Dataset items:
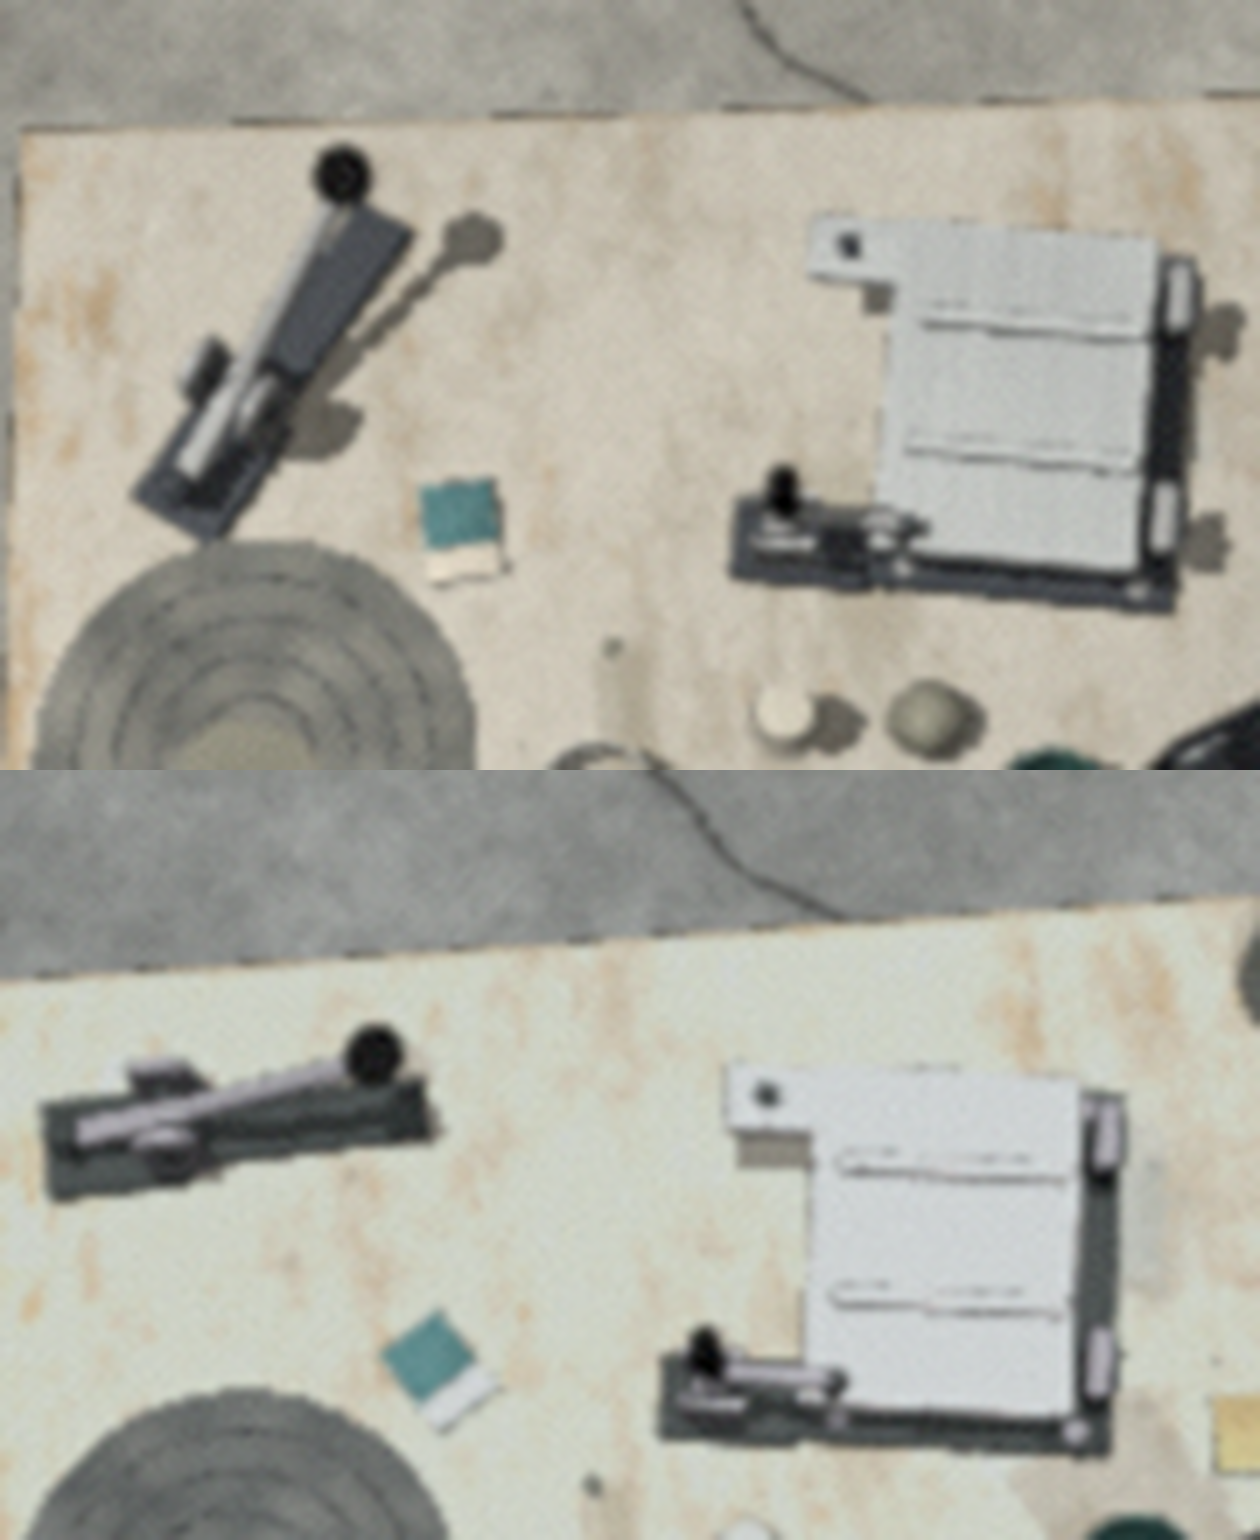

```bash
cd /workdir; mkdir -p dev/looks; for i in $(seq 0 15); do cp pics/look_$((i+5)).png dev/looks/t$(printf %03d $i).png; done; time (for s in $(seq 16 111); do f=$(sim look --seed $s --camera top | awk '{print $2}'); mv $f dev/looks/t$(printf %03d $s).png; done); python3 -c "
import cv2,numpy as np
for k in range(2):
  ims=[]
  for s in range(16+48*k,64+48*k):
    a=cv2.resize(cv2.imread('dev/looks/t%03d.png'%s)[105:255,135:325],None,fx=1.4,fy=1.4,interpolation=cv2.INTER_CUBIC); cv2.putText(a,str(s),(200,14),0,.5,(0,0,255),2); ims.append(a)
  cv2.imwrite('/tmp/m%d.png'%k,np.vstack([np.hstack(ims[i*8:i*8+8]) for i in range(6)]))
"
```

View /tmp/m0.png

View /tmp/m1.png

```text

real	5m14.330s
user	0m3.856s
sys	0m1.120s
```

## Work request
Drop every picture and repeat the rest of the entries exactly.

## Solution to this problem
```bash
cd /workdir; mkdir -p dev/looks; for i in $(seq 0 15); do cp pics/look_$((i+5)).png dev/looks/t$(printf %03d $i).png; done; time (for s in $(seq 16 111); do f=$(sim look --seed $s --camera top | awk '{print $2}'); mv $f dev/looks/t$(printf %03d $s).png; done); python3 -c "
import cv2,numpy as np
for k in range(2):
  ims=[]
  for s in range(16+48*k,64+48*k):
    a=cv2.resize(cv2.imread('dev/looks/t%03d.png'%s)[105:255,135:325],None,fx=1.4,fy=1.4,interpolation=cv2.INTER_CUBIC); cv2.putText(a,str(s),(200,14),0,.5,(0,0,255),2); ims.append(a)
  cv2.imwrite('/tmp/m%d.png'%k,np.vstack([np.hstack(ims[i*8:i*8+8]) for i in range(6)]))
"
```

View /tmp/m0.png

View /tmp/m1.png

```text

real	5m14.330s
user	0m3.856s
sys	0m1.120s
```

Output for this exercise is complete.